The safety and scientific validity of this study is the responsibility of the study sponsor and investigators. Listing a study does not mean it has been evaluated by the U.S. Federal Government. Know the risks and potential benefits of clinical studies and talk to your health care provider before participating.
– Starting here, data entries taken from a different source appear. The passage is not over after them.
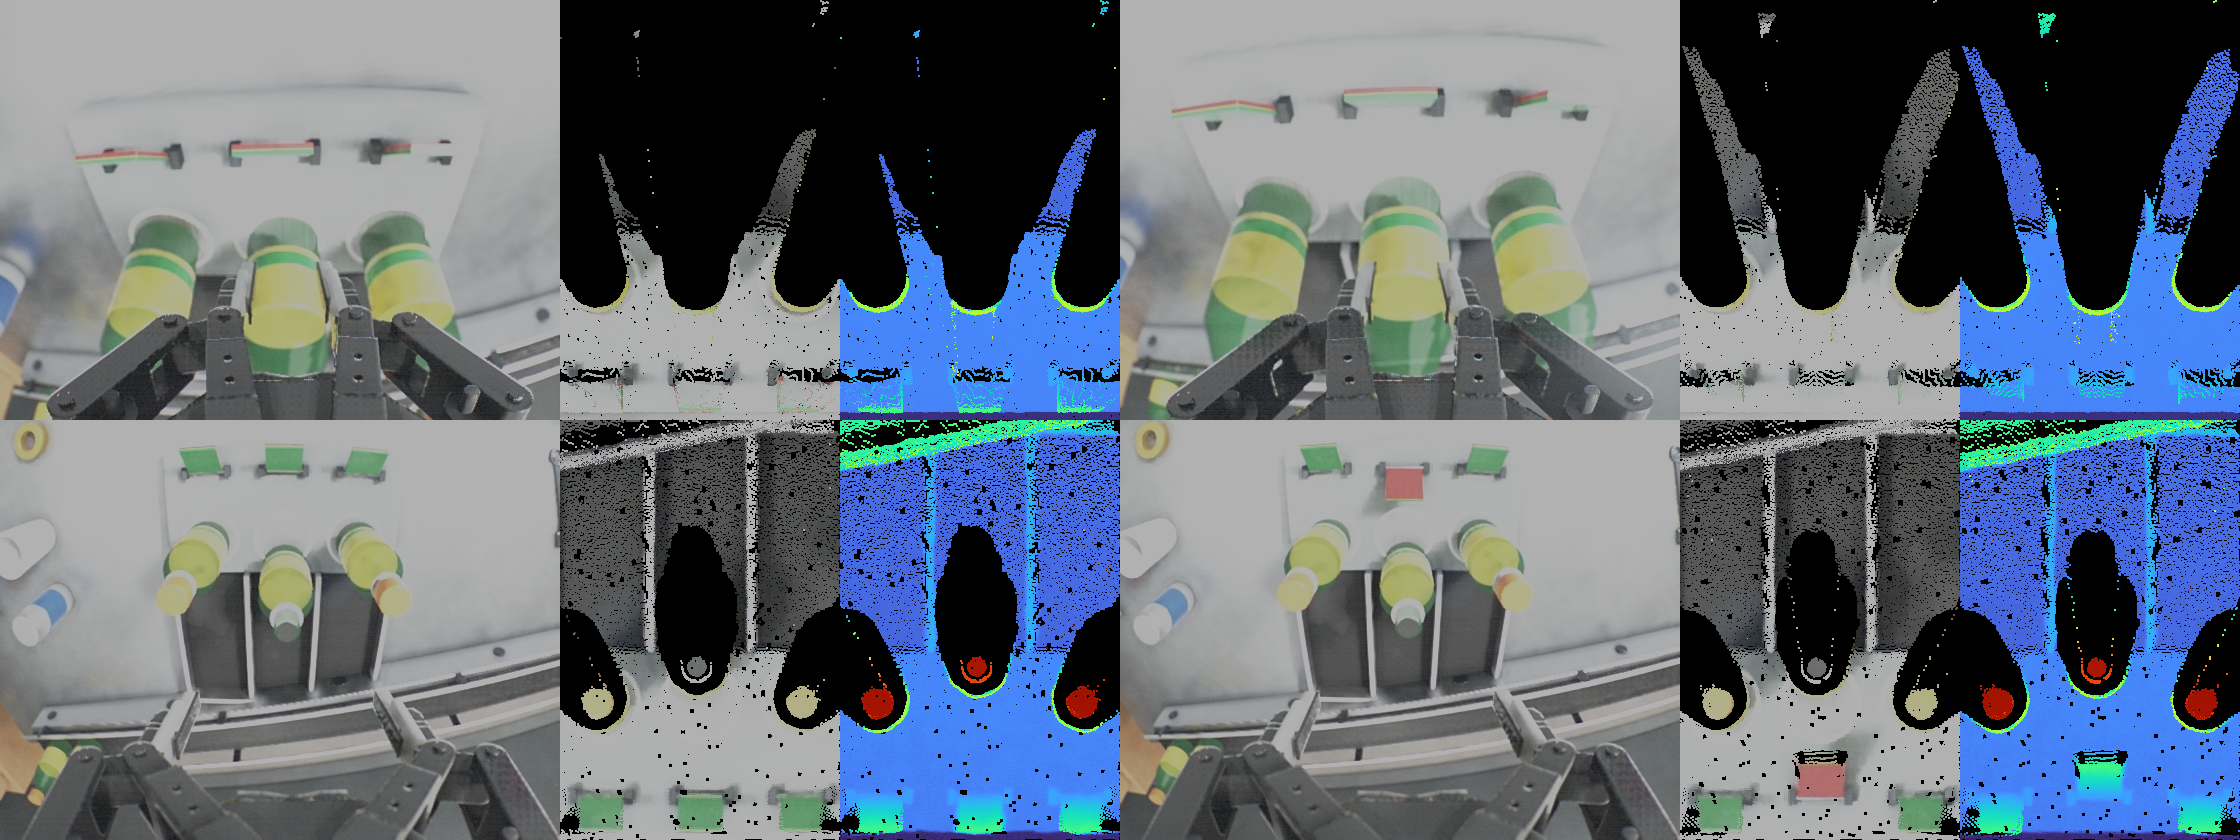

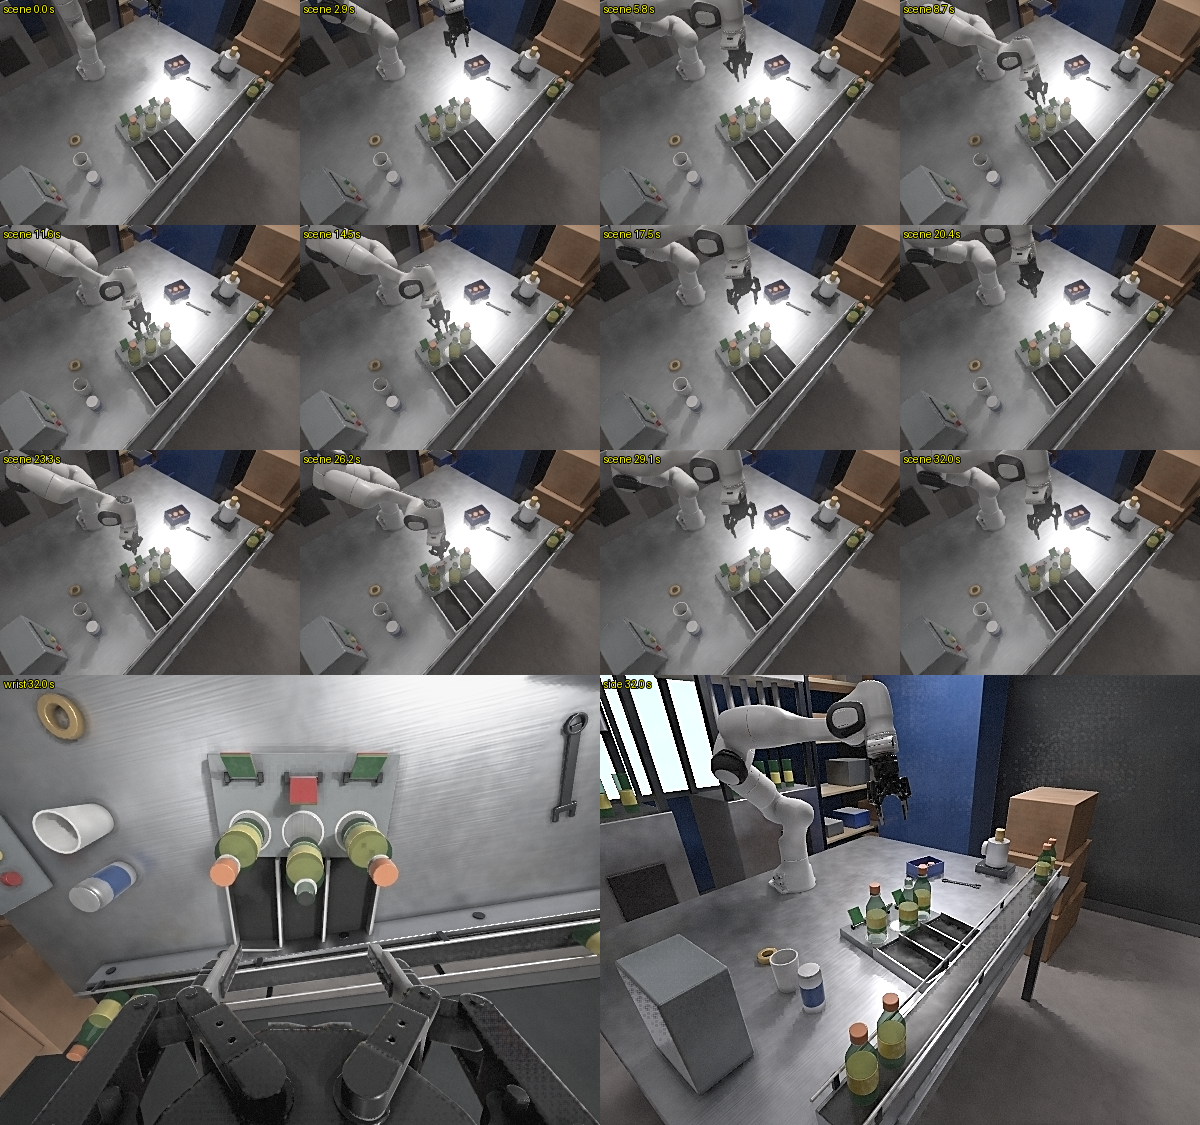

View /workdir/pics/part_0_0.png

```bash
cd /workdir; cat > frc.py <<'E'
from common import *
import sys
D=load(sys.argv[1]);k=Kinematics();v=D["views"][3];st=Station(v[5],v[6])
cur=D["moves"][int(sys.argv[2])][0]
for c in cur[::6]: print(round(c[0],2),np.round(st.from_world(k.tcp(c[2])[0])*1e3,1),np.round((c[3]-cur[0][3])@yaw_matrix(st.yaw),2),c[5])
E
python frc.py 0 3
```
Read our disclaimer for details.
 
ClinicalTrials.gov Identifier: NCT05007782
Recruitment Status : Recruiting
First Posted : August 16, 2021
Last Update Posted : May 24, 2024
Sponsor:
Information provided by (Responsible Party):
Gilead Sciences

Brief Summary:

This is a first-in-human (FIH) study to evaluate the safety and tolerability and to determine the maximum tolerated dose (MTD) and/or the recommended Phase 2 dose (RP2D) of GS-1811 as monotherapy and in combination with zimberelimab in participants with advanced solid tumors.

This study will be conducted in 6 parts (Parts A, B, and E: monotherapy, Parts C and D: combination therapy, and Part F for both monotherapy and combination therapy) in participants with advanced solid tumors who have received, been intolerant to, or been ineligible for all treatments known to confer clinical benefit or in participants with select solid tumors.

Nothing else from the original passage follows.